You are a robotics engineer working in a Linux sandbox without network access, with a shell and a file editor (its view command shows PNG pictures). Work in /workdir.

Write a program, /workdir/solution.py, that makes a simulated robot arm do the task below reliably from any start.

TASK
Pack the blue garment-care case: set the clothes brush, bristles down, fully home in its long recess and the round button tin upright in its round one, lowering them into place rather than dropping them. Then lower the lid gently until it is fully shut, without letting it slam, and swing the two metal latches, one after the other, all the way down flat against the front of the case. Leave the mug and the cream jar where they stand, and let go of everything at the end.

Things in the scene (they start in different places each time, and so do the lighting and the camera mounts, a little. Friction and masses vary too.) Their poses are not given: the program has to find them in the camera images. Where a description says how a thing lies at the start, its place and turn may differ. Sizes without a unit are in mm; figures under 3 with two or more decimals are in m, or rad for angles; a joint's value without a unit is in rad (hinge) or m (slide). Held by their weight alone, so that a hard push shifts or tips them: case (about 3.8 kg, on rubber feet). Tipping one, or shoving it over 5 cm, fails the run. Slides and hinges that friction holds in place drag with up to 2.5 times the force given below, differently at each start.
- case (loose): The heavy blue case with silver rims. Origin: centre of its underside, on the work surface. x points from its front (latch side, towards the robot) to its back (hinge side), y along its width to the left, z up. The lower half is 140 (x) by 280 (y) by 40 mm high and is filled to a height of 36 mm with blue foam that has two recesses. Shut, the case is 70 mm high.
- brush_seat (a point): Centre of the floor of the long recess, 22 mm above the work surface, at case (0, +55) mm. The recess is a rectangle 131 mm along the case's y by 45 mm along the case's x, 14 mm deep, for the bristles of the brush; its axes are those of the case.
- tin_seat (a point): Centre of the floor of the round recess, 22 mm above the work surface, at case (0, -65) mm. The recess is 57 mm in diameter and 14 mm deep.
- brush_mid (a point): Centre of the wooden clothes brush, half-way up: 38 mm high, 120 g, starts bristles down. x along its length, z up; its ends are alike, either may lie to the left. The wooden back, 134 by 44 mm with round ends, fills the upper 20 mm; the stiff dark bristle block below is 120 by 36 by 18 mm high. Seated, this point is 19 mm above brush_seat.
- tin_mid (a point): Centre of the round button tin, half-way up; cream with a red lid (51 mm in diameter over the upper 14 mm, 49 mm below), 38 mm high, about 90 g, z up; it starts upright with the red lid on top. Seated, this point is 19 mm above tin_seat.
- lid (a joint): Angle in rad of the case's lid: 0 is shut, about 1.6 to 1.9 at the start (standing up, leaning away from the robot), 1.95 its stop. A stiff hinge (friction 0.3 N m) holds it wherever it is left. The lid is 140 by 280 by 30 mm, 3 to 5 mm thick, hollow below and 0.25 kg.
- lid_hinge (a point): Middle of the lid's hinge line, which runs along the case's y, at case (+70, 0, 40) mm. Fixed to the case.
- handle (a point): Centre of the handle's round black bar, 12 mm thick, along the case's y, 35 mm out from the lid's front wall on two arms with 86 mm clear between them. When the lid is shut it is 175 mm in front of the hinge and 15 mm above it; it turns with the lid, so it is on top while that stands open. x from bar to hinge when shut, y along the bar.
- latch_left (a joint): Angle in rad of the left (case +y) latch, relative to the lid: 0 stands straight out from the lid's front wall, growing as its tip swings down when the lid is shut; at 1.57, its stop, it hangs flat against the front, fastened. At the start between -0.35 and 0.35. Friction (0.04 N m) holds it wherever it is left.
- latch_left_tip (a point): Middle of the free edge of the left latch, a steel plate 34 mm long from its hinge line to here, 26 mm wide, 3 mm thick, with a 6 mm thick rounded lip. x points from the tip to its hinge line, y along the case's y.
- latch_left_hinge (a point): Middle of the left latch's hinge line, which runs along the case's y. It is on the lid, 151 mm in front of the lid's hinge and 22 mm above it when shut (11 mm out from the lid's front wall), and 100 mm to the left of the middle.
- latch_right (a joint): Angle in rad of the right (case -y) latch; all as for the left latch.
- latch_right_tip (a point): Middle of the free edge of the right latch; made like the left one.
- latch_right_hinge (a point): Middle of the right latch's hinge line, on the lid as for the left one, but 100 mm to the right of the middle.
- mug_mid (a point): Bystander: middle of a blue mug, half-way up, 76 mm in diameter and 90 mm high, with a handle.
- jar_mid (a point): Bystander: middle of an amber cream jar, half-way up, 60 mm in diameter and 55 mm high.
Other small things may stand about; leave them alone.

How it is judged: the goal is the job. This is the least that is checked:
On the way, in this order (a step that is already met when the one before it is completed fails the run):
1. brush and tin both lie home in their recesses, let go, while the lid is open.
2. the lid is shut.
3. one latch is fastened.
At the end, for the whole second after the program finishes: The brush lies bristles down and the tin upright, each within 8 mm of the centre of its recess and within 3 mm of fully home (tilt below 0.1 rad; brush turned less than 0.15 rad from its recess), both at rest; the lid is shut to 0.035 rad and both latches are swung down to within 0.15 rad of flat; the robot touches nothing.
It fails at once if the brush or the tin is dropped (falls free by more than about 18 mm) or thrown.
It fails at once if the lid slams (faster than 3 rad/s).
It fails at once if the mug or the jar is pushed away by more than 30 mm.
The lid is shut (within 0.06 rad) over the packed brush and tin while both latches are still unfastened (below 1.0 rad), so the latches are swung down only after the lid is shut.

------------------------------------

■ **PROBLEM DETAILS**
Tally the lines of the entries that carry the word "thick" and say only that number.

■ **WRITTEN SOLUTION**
3